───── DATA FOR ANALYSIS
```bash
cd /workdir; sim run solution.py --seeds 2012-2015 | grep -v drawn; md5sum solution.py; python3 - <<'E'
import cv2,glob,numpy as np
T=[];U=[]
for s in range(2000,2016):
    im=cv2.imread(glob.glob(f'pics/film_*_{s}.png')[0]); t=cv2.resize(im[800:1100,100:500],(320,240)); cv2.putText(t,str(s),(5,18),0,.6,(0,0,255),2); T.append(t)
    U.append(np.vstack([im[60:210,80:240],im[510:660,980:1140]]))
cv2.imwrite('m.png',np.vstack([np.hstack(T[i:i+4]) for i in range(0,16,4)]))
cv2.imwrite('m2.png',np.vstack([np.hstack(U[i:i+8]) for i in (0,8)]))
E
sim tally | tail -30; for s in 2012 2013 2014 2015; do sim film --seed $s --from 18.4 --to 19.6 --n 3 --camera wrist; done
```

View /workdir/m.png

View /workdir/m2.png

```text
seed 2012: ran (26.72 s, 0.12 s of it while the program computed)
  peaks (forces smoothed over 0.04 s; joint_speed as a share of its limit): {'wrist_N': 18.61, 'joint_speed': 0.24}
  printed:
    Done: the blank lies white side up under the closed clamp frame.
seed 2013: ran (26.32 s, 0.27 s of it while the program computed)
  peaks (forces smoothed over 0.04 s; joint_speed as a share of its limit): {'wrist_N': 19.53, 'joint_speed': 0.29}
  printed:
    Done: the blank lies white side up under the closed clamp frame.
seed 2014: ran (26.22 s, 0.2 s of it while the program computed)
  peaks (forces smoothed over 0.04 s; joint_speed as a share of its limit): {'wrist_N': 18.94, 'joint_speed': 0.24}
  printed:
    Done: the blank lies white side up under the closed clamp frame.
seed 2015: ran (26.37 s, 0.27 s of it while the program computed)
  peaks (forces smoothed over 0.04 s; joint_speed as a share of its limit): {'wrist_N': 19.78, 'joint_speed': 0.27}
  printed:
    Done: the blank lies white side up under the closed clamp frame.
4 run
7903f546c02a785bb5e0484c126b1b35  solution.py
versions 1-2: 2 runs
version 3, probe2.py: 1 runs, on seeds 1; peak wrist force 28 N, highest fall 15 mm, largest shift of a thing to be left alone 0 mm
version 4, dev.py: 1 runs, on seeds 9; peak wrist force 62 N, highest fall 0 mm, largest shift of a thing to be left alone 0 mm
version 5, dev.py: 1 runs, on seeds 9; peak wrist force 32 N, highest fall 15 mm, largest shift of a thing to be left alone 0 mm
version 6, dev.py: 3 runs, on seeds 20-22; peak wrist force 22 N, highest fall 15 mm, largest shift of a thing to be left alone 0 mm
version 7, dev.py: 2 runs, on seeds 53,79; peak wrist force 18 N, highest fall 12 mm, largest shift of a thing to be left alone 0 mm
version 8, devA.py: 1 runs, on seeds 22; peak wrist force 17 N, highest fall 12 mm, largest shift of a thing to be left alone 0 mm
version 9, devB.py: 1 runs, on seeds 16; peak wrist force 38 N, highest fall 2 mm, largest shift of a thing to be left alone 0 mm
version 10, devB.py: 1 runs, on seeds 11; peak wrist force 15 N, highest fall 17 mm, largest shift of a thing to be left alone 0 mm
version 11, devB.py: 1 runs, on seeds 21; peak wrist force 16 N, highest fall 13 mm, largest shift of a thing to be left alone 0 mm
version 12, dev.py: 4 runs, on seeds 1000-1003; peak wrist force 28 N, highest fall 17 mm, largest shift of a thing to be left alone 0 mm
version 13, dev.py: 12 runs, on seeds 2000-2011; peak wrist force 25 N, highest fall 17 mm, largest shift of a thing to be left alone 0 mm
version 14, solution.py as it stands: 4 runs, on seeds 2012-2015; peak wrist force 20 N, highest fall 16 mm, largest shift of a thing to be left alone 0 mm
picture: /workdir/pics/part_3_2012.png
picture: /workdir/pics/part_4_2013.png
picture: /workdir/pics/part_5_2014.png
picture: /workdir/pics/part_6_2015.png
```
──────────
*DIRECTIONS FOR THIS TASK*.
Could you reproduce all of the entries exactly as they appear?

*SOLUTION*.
```bash
cd /workdir; sim run solution.py --seeds 2012-2015 | grep -v drawn; md5sum solution.py; python3 - <<'E'
import cv2,glob,numpy as np
T=[];U=[]
for s in range(2000,2016):
    im=cv2.imread(glob.glob(f'pics/film_*_{s}.png')[0]); t=cv2.resize(im[800:1100,100:500],(320,240)); cv2.putText(t,str(s),(5,18),0,.6,(0,0,255),2); T.append(t)
    U.append(np.vstack([im[60:210,80:240],im[510:660,980:1140]]))
cv2.imwrite('m.png',np.vstack([np.hstack(T[i:i+4]) for i in range(0,16,4)]))
cv2.imwrite('m2.png',np.vstack([np.hstack(U[i:i+8]) for i in (0,8)]))
E
sim tally | tail -30; for s in 2012 2013 2014 2015; do sim film --seed $s --from 18.4 --to 19.6 --n 3 --camera wrist; done
```

View /workdir/m.png

View /workdir/m2.png

```text
seed 2012: ran (26.72 s, 0.12 s of it while the program computed)
  peaks (forces smoothed over 0.04 s; joint_speed as a share of its limit): {'wrist_N': 18.61, 'joint_speed': 0.24}
  printed:
    Done: the blank lies white side up under the closed clamp frame.
seed 2013: ran (26.32 s, 0.27 s of it while the program computed)
  peaks (forces smoothed over 0.04 s; joint_speed as a share of its limit): {'wrist_N': 19.53, 'joint_speed': 0.29}
  printed:
    Done: the blank lies white side up under the closed clamp frame.
seed 2014: ran (26.22 s, 0.2 s of it while the program computed)
  peaks (forces smoothed over 0.04 s; joint_speed as a share of its limit): {'wrist_N': 18.94, 'joint_speed': 0.24}
  printed:
    Done: the blank lies white side up under the closed clamp frame.
seed 2015: ran (26.37 s, 0.27 s of it while the program computed)
  peaks (forces smoothed over 0.04 s; joint_speed as a share of its limit): {'wrist_N': 19.78, 'joint_speed': 0.27}
  printed:
    Done: the blank lies white side up under the closed clamp frame.
4 run
7903f546c02a785bb5e0484c126b1b35  solution.py
versions 1-2: 2 runs
version 3, probe2.py: 1 runs, on seeds 1; peak wrist force 28 N, highest fall 15 mm, largest shift of a thing to be left alone 0 mm
version 4, dev.py: 1 runs, on seeds 9; peak wrist force 62 N, highest fall 0 mm, largest shift of a thing to be left alone 0 mm
version 5, dev.py: 1 runs, on seeds 9; peak wrist force 32 N, highest fall 15 mm, largest shift of a thing to be left alone 0 mm
version 6, dev.py: 3 runs, on seeds 20-22; peak wrist force 22 N, highest fall 15 mm, largest shift of a thing to be left alone 0 mm
version 7, dev.py: 2 runs, on seeds 53,79; peak wrist force 18 N, highest fall 12 mm, largest shift of a thing to be left alone 0 mm
version 8, devA.py: 1 runs, on seeds 22; peak wrist force 17 N, highest fall 12 mm, largest shift of a thing to be left alone 0 mm
version 9, devB.py: 1 runs, on seeds 16; peak wrist force 38 N, highest fall 2 mm, largest shift of a thing to be left alone 0 mm
version 10, devB.py: 1 runs, on seeds 11; peak wrist force 15 N, highest fall 17 mm, largest shift of a thing to be left alone 0 mm
version 11, devB.py: 1 runs, on seeds 21; peak wrist force 16 N, highest fall 13 mm, largest shift of a thing to be left alone 0 mm
version 12, dev.py: 4 runs, on seeds 1000-1003; peak wrist force 28 N, highest fall 17 mm, largest shift of a thing to be left alone 0 mm
version 13, dev.py: 12 runs, on seeds 2000-2011; peak wrist force 25 N, highest fall 17 mm, largest shift of a thing to be left alone 0 mm
version 14, solution.py as it stands: 4 runs, on seeds 2012-2015; peak wrist force 20 N, highest fall 16 mm, largest shift of a thing to be left alone 0 mm
picture: /workdir/pics/part_3_2012.png
picture: /workdir/pics/part_4_2013.png
picture: /workdir/pics/part_5_2014.png
picture: /workdir/pics/part_6_2015.png
```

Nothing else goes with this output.